Tom Burton appointed publisher of The Mandarin

Award-winning journalist and leading digital communicator Tom Burton has been appointed publisher for The Mandarin, Private Media’s new publication showcasing and sharing the work of Australia’s leading public servants.

“We are delighted to have Tom’s unique publishing, public sector and digital experience leading our efforts to create a venue for senior public servants helping to build a better community,” said Private Media CEO Marina Go.

Tom brings a wealth of experience in publishing, public administration and digital media. He is a former Walkley Award-winning journalist, covering politics, economics and communications for The Sydney Morning Herald and as the Canberra bureau chief of The Australian Financial Review. He saw early the opportunity the internet offered and under his leadership became Australia’s No. 1 news site.

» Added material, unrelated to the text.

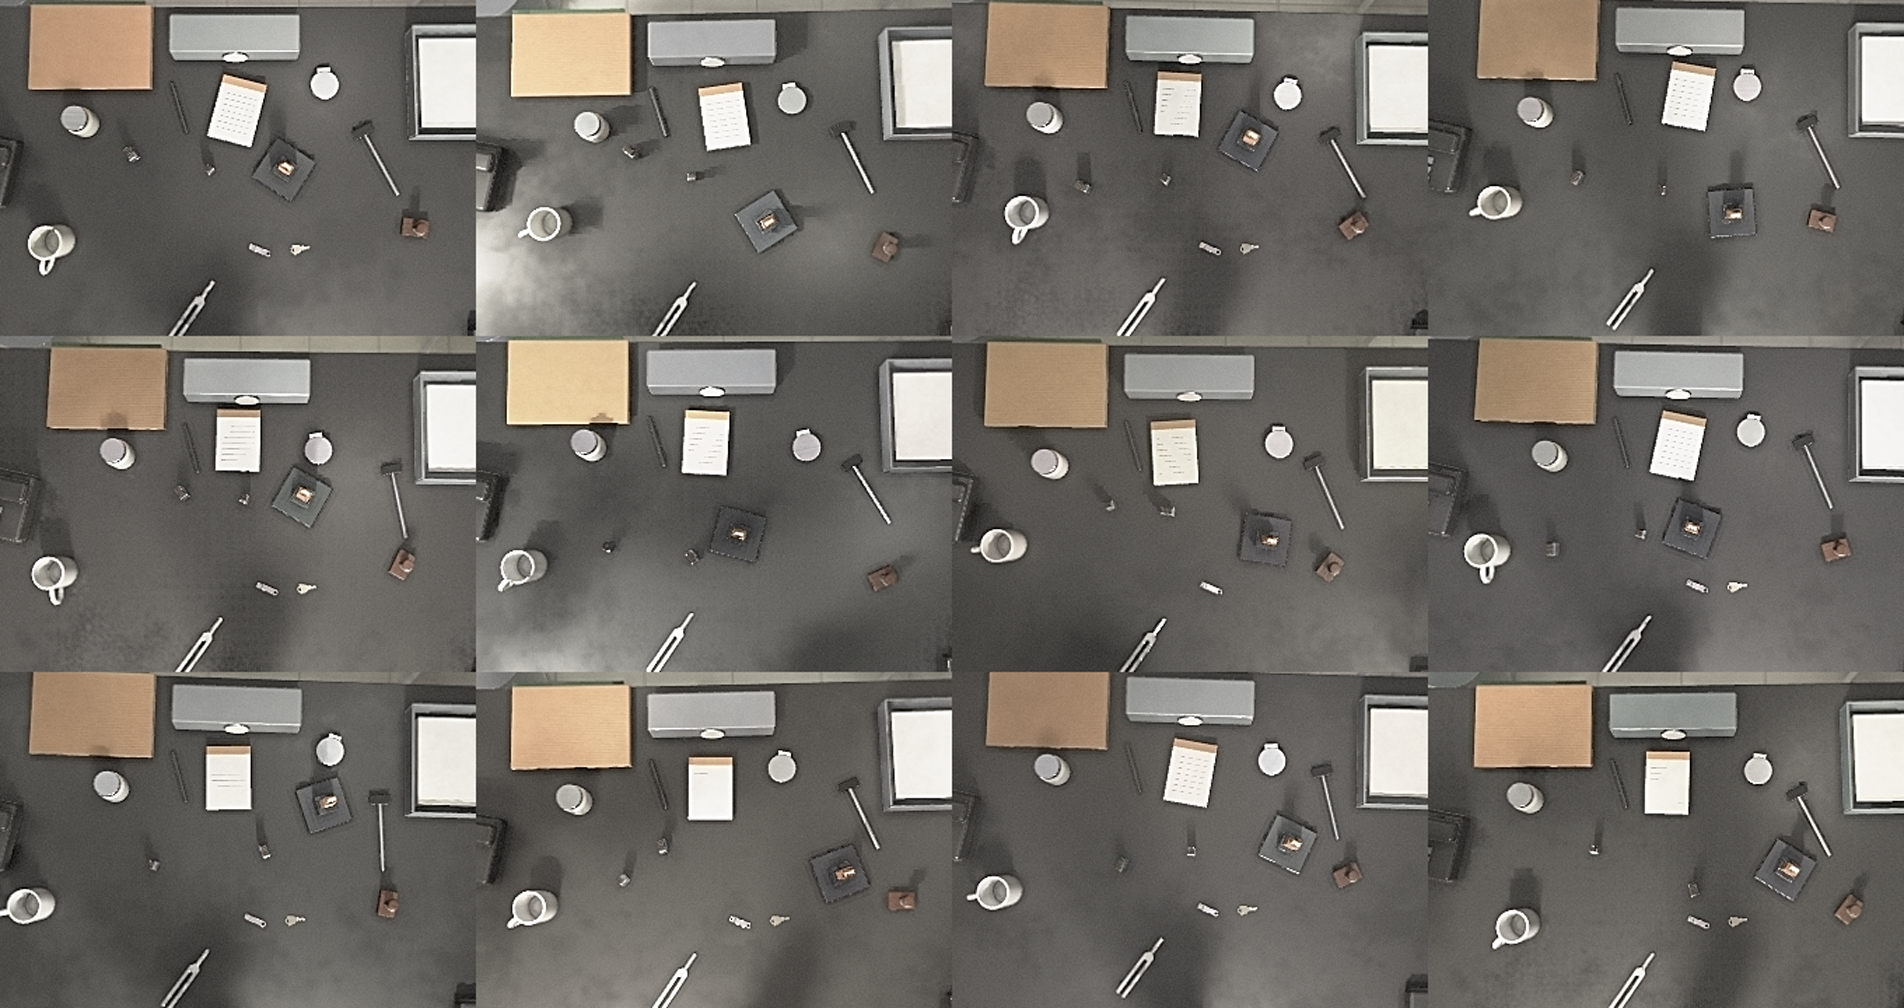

Tom first worked in Canberra as a law and economics graduate in the Department of Finance and most recently led the adoption of digital communications at the Australian Communications and Media Authority and has just completed a digital adviser role to the Department of Communications. He has been involved in a number of web start-ups and has a strong interest in public policy and how government can use digital media to build better outcomes for stakeholders and citizens.

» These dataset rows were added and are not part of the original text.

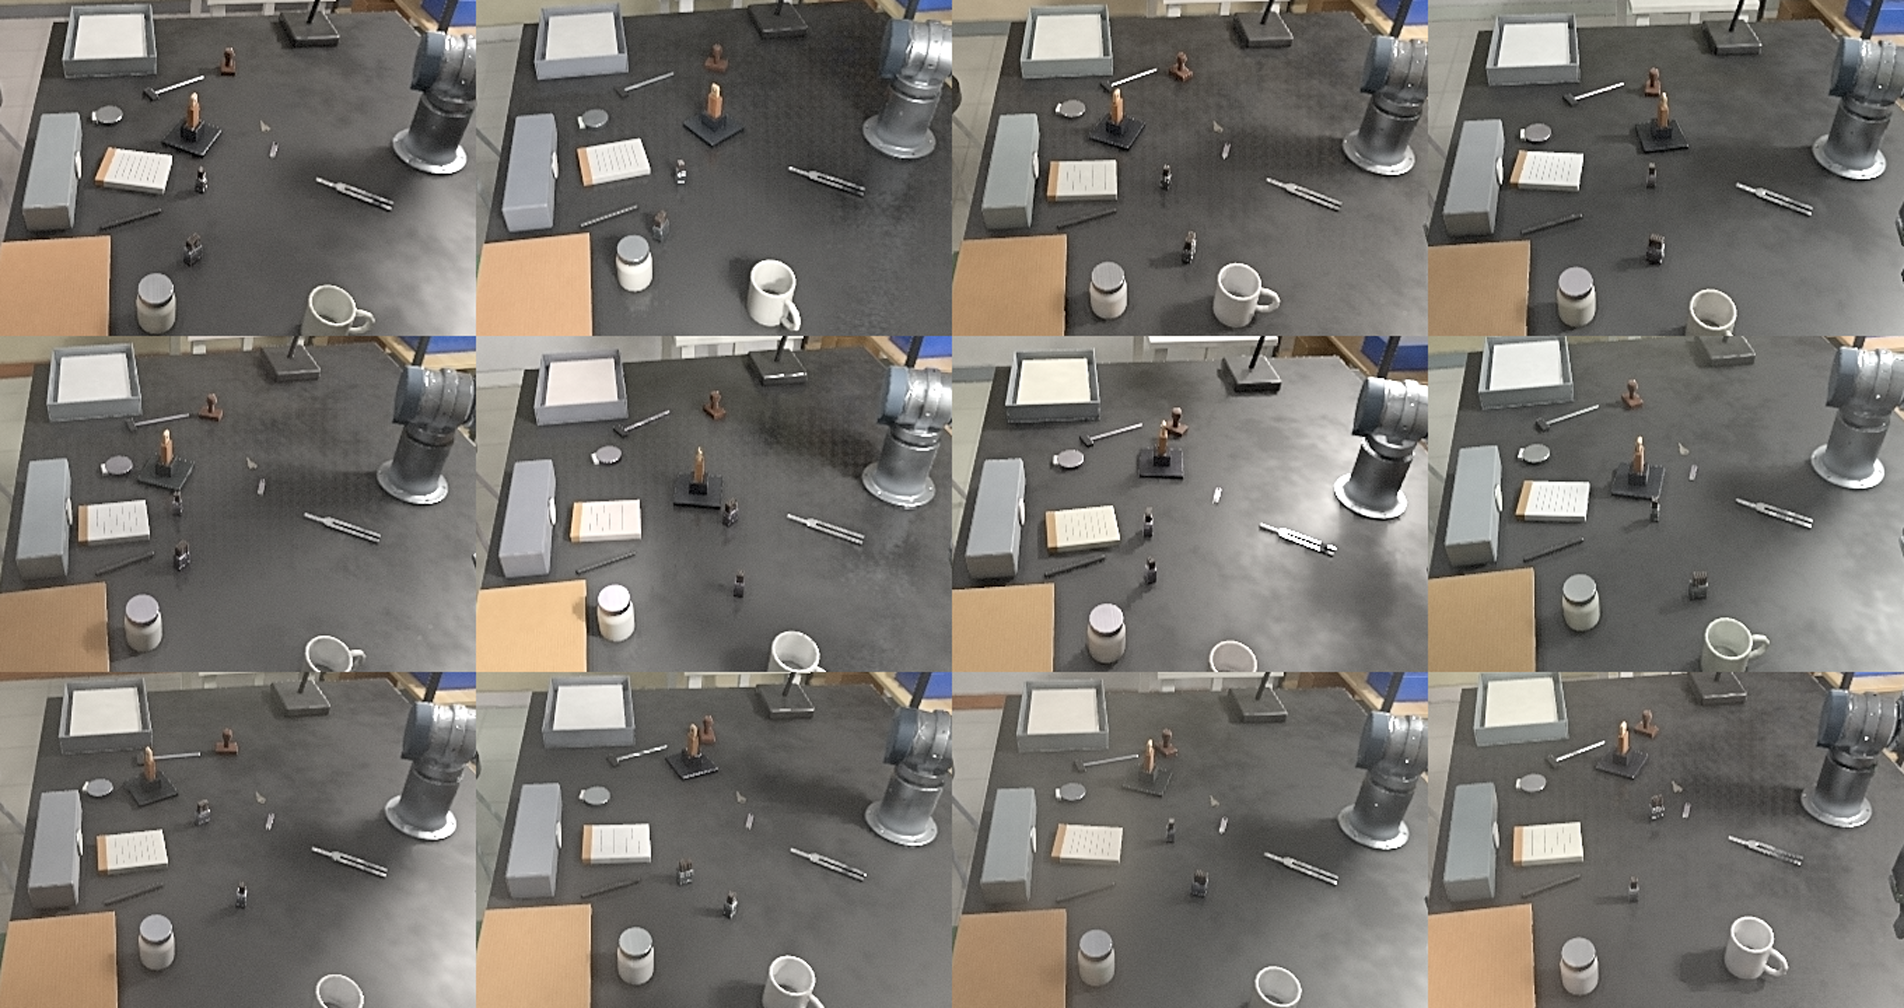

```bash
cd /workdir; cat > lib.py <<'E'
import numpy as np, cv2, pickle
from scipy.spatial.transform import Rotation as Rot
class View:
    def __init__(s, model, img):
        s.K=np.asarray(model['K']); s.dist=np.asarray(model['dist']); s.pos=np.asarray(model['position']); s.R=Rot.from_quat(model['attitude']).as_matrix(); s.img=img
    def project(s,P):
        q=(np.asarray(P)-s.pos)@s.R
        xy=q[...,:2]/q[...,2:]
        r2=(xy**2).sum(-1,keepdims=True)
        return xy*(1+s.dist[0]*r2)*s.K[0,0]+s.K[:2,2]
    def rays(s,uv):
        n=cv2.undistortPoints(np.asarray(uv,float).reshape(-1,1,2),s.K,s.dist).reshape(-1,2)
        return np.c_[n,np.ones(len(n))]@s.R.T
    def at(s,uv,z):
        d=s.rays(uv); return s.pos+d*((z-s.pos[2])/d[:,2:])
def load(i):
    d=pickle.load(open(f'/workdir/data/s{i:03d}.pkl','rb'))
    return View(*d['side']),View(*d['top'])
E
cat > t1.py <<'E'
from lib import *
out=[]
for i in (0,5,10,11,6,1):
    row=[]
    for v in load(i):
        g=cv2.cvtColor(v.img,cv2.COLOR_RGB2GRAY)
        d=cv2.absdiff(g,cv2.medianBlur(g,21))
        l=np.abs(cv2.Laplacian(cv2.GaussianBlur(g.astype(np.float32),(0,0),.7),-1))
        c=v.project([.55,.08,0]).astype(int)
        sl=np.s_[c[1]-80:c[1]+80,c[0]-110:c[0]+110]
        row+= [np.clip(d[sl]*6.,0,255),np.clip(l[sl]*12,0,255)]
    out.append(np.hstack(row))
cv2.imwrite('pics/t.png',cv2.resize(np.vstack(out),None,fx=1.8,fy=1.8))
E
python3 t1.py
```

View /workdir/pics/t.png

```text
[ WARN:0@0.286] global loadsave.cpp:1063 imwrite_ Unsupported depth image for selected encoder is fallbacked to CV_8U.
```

Tom will work with former Crikey editor Jason Whittaker to provide a high-quality daily editorial offering about the issues relevant to senior public servants.

“Australia has a world-class public sector advising and implementing policy and programs in a complex and challenging political, media and stakeholder world,” Tom said. “Yet strangely there is not a place where our public sector leaders can share their work, experiences and learning among fellow public leaders so they can deliver better communities for all Australians.

The Mandarin will be a place for agency heads and executives and those interested in their work to engage and collaborate around the development of policies, programs, projects and regulatory solutions, in this demanding and often contentious period of rapid change.

“There are many common issues public servants are working on, be they economic transformation and regional development, alcohol and violence, literacy and numeracy, obesity, digitalisation and cybersecurity, ageing and youth unemployment. We want The Mandarin to be a venue where programs and initiatives can be discussed and analysed in a thoughtful and considered way.

“There are also tremendous opportunities from the rising middle class of Asia and the digital era. The Mandarin will showcase the best projects for helping our cities and regions benefit from these profound changes.

“Leading Australia’s public agencies in a complex, fast-moving and demanding world requires intelligence and judgement, agility and resilience. Agency heads need to engage stakeholders and staff and we want The Mandarin to be a place where senior bureaucrats can share their vision and road maps for change.”

The Mandarin will also be of great interest for the many businesses and community organisations that want to gain insight into public policy making and program delivery. We hope this will better engage government with business and promote stronger collaboration and partnerships to build better communities.

Just as the scholarly officials of China, the Mandarins, successfully adapted their role over 13 centuries, the role of the modern Mandarin has changed significantly since the term was first used to refer to the powerful bureaucrats who ruled Canberra in the post-war period.